A ce sujet, les sénateurs s’intéressent particulièrement au Fonds vert et à l’Ademe. Le premier est « plutôt pertinent » pour Antoine Peillon. Si son périmètre de financement a été jugé « trop large » à juste titre pour l’ancien conseiller de l’Elysée et Matignon, ces « imperfections » restent limitées, face aux projets « dans les cartons » que le dispositif a débloqués. Ce Fonds, créé en 2023, avait pour objectif de soutenir « les investissements locaux » en matière de transition écologique. Lui qui a été reconduit en 2025 avec une enveloppe 1,15 milliards d’euros est donc un outil précieux. Du côté de l’Ademe, Antoine Peillon en tire également « un bilan très positif » : l’agence donne « des gages de pérennisation de l’activité économique sur le territoire ».

En parallèle des dotations, le sujet des subventions a été posé par le rapporteur. Mais pour Antoine Peillon l’objectif est d’éviter leur recours : 20 milliards d’investissement, ça ne veut pas dire « nécessairement 20 milliards de subventions », estime-t-il. Pour l’ancien secrétaire à la planification écologique, il faut regarder la rentabilité des investissements, et identifier la nécessité des subventions là où la rentabilité est inenvisageable.

Au-delà de l’investissement, la planification écologique exige une forme de « stabilité », rappelle Antoine Peillon

Au fur et à mesure de l’audition, les discussions portaient également sur l’échelon national, voire international. « Êtes-vous optimiste ? » pose finalement le rapporteur Thomas Dossus à l’auditionné. Bien sûr, répond Antoine Peillon : « Nous avons quand même réussi collectivement à baisser, depuis 2017, de 20% nos émissions de gaz à effet de serre. Nous sommes sur la bonne trajectoire en 2024, pour atteindre l’objectif d’ici 2030 », de réduire de 55% nos émissions de gaz à effet de serre. Mais pour poursuivre cet élan jugé efficace par l’ancien secrétaire général du SGPE, « il faut un peu de stabilité », au niveau national et international.

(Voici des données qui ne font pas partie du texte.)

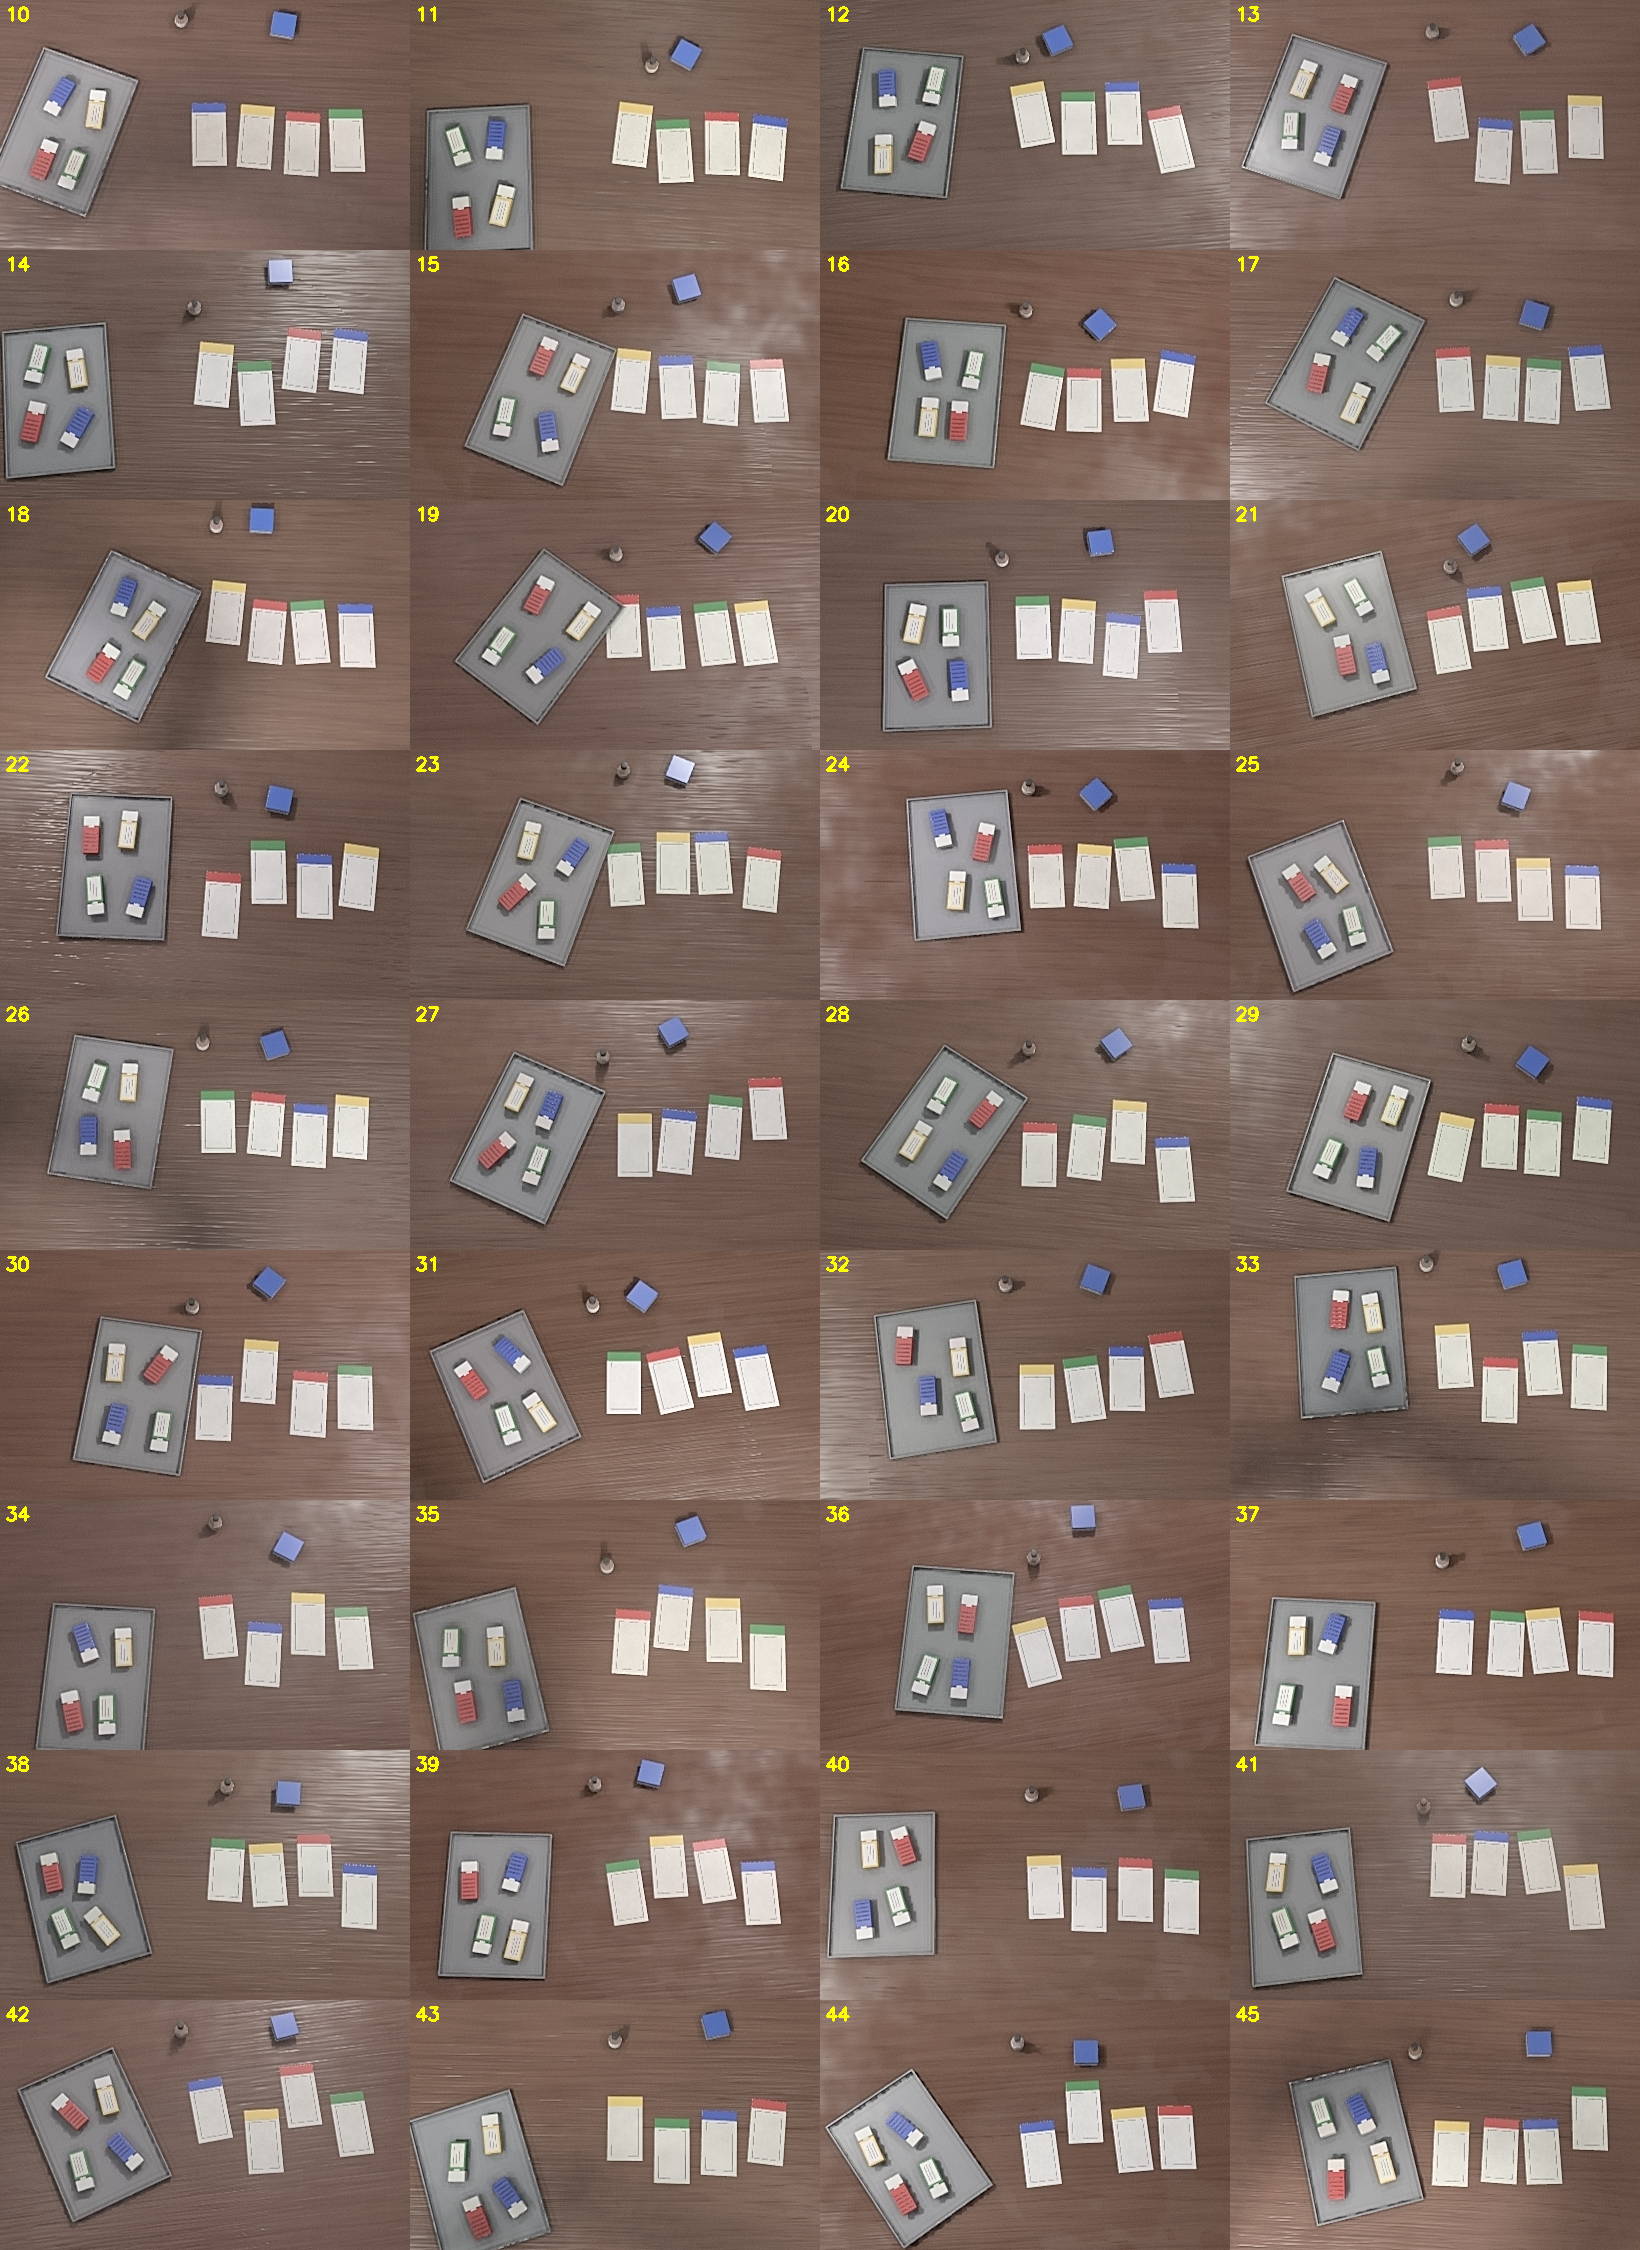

Non seulement « l’instabilité » du monde, du fait de « puissances étrangères de plus en plus hostiles », et de notre vie politique pourrait « nous porter préjudice » sur la mise en œuvre de notre planification écologique, mais également « notre société fracturée est un risque » estime Antoine Peillon. Néanmoins pour « notre bien-être », « notre souveraineté », le climat et « notre survie économique, il est indispensable de faire cette transition ».

Les travaux commission d’enquête doivent se poursuivre les prochains mois, pour s’achever au plus tard le 31 juillet prochain.